Received: from mail15.soatube.com ([184.105.143.66])
        by mail.bitfolk.com with esmtp (Exim 4.72)
        (envelope-from <bounce@soatube.com%gt;)
        id 1RLikr-00070I-6U
        for xxxxxxxxxxx@strugglers.net; Wed, 02 Nov 2011 21:53:57 +0000
Received: from [64.62.145.53] (mail3.soatube.com [64.62.145.53])
        by mail15.soatube.com (Postfix) with ESMTP id 6B324181CFF
        for <xxxxxxxxxxx@strugglers.net>;
        Wed,  2 Nov 2011 14:46:01 -0700 (PDT)
To: xxxxxxxxxxx@strugglers.net
From: events@idevnews.com
Date: Wed, 02 Nov 2011 14:00:40 -0700
Subject: BPM Panel Discussion: IBM, Oracle and Progress Software

-------------
BPM-CON: BPM Panel Discussion - IBM, Oracle and Progress Software
-------------
Online Conference

Expert Speakers:
IBM, Oracle, Progress Software
etc..

The email address it arrived at was an email address I created in November 2004 in order to take a web-based test on Red Hat’s web site prior to going on an RHCE course. It has only ever been provided to Red Hat, and has not received any email since 2007 (and all of that was from Red Hat). Until November 2nd.

The spam email contains no reference to Red Hat and is not related to any Red Hat product.

From my point of view, I can only think that one of the following things has happened:

  1. Spammers guessed this email address out of the blue, first time, without trying any of the other possible variations of it all of which would still reach me.
  2. One of my computers has been cracked into and the only apparent repercussion is that someone spammed an email address that appears only in an email archive from 2004/2005.
  3. Red Hat knowingly gave/sold my email address to some spammers.
  4. Red Hat or one of its agents have accidentally lost a database containing email addresses.

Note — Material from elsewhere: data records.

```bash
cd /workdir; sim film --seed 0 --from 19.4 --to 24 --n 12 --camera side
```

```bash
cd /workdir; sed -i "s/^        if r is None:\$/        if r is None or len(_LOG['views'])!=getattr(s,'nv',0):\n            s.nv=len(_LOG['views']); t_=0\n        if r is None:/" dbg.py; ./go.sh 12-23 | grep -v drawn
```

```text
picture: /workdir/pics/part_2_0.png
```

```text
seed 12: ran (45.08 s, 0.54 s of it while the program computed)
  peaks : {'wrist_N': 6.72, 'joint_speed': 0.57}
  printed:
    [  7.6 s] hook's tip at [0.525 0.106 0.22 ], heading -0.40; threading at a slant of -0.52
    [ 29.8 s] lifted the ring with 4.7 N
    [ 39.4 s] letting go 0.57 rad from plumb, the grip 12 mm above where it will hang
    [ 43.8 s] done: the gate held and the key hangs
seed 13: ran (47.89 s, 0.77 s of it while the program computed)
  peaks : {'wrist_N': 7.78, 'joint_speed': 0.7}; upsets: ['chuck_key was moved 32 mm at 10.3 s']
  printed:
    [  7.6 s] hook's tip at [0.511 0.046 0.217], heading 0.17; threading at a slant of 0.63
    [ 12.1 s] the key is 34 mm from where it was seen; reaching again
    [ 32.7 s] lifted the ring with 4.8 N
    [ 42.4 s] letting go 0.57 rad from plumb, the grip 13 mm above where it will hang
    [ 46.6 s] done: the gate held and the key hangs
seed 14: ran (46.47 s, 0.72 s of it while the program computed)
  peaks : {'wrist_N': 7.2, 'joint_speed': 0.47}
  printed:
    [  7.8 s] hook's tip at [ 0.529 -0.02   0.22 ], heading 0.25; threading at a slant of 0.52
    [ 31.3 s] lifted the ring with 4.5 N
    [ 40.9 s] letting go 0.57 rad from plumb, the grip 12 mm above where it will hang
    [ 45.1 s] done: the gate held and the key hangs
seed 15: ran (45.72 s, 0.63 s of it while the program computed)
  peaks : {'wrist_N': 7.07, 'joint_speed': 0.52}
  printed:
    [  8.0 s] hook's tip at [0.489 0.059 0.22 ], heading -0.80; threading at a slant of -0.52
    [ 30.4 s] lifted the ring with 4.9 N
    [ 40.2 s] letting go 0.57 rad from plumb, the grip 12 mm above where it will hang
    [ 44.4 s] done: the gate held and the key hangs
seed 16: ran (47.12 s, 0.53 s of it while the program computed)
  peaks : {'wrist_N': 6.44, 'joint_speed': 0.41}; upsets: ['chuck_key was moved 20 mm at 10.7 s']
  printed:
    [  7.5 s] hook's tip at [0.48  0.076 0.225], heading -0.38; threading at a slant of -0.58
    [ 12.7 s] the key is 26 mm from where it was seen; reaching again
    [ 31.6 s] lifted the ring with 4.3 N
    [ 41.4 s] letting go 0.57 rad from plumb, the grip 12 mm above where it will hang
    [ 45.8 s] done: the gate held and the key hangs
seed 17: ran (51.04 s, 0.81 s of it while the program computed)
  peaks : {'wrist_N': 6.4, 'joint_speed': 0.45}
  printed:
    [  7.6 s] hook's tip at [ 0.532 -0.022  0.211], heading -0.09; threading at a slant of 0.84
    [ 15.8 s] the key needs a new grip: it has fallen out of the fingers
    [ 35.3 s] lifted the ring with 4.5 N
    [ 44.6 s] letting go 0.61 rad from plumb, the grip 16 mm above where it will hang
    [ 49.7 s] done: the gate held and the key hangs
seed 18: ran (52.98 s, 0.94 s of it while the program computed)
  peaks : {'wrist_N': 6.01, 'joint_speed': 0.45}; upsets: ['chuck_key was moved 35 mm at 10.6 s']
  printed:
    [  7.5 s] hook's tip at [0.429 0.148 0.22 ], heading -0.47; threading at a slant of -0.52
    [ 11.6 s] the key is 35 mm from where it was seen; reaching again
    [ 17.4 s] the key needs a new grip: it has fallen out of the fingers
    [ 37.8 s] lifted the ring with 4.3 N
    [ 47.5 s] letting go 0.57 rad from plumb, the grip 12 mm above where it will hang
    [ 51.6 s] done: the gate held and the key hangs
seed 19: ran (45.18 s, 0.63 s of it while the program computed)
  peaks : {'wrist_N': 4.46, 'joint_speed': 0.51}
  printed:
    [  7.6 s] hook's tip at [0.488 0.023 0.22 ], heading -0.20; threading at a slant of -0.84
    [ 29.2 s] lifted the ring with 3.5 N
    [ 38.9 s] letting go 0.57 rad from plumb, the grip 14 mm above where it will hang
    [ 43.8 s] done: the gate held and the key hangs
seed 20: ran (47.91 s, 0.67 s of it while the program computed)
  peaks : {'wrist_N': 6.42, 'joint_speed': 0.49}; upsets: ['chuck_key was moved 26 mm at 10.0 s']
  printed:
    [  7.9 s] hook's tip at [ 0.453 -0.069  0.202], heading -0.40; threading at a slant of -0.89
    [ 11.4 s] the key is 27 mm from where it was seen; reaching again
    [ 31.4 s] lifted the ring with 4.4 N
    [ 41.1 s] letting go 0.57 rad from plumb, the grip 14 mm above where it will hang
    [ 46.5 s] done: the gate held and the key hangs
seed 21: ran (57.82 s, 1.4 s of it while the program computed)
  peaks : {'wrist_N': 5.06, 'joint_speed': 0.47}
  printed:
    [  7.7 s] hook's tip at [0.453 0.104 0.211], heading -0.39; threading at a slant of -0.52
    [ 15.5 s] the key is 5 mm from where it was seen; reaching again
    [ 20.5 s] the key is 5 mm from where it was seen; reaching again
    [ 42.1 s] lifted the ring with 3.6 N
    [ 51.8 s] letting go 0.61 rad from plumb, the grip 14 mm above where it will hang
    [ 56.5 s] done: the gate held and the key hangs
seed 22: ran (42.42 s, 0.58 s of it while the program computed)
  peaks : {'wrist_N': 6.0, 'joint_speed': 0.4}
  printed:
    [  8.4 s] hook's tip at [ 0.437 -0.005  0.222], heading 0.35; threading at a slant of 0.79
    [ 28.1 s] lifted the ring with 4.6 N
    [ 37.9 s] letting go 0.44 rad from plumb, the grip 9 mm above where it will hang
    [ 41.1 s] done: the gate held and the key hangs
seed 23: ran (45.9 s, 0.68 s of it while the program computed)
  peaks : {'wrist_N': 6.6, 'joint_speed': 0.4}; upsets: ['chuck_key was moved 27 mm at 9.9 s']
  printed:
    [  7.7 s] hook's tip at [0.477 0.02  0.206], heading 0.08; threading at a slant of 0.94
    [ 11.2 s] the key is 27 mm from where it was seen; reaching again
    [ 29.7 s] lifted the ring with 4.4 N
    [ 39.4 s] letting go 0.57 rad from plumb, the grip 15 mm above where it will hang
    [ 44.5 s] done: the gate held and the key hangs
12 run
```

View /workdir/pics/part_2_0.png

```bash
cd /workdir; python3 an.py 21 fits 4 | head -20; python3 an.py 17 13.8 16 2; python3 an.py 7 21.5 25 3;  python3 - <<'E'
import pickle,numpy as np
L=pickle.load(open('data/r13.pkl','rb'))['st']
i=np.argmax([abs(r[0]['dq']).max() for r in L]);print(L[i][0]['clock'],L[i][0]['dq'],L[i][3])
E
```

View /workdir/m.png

Possibility #4 seems far and away the most likely.

I contacted Red Hat to ask them if they knew what had happened, but they ignored all of my questions and simply sent me the following statement:

“Hello.

Thank you for contacting Red Hat.

we apologies for the inconvenience caused however we would like to inform you that we have not provided your email address to anyone.

Thank You.

Red Hat Training coordinator.”

That wasn’t really what I was asking. Let’s try again.

“Hi Red Hat Training coordinator,

Thanks for your reply, but I’m afraid I am not very reassured by your response. Do you have any suggestions as to how an email address created in 2004 and used only by yourselves for my RHCE exam managed to be used for unrelated marketing by a third party in 2011, unless Red Hat either provided my email address or leaked my email address?

For clarity we are talking about the email address “xxxxxxxxxxx@strugglers.net” which has never ever received any email except from Red Hat, until yesterday, when it got some unwanted
marketing email from a third party.”

“Hi Andy,

Please be assured that Red Hat does not circulate student’s e-mail address to any third party.

Thanks,
Red Hat Training Coordinator”

I’m not getting anywhere am I? I was only after some reassurance that they would actually look into it. Maybe they are looking into it, and for some reason decided that the best way to assure me of this was to show complete disinterest.

Oh well, I can send that email address to the bitbucket, but I can’t help thinking it’s not just my email address that has been leaked.

Anyone else received similar email? If so, was it to an address you gave to Red Hat?

Update 2011-11-10: Someone suggested I politely ask the marketer where they obtained my email address. It’s worth a try.

“Hi Integration Developer News,

May I ask where you obtained my email address
“xxxxxxxxxxx@strugglers.net”? I’m concerned that it may have been
given to you without my authority.

Thanks,
Andy”

Also I have now been contacted by someone from Red Hat’s Information Security team, who is looking into it. Thanks!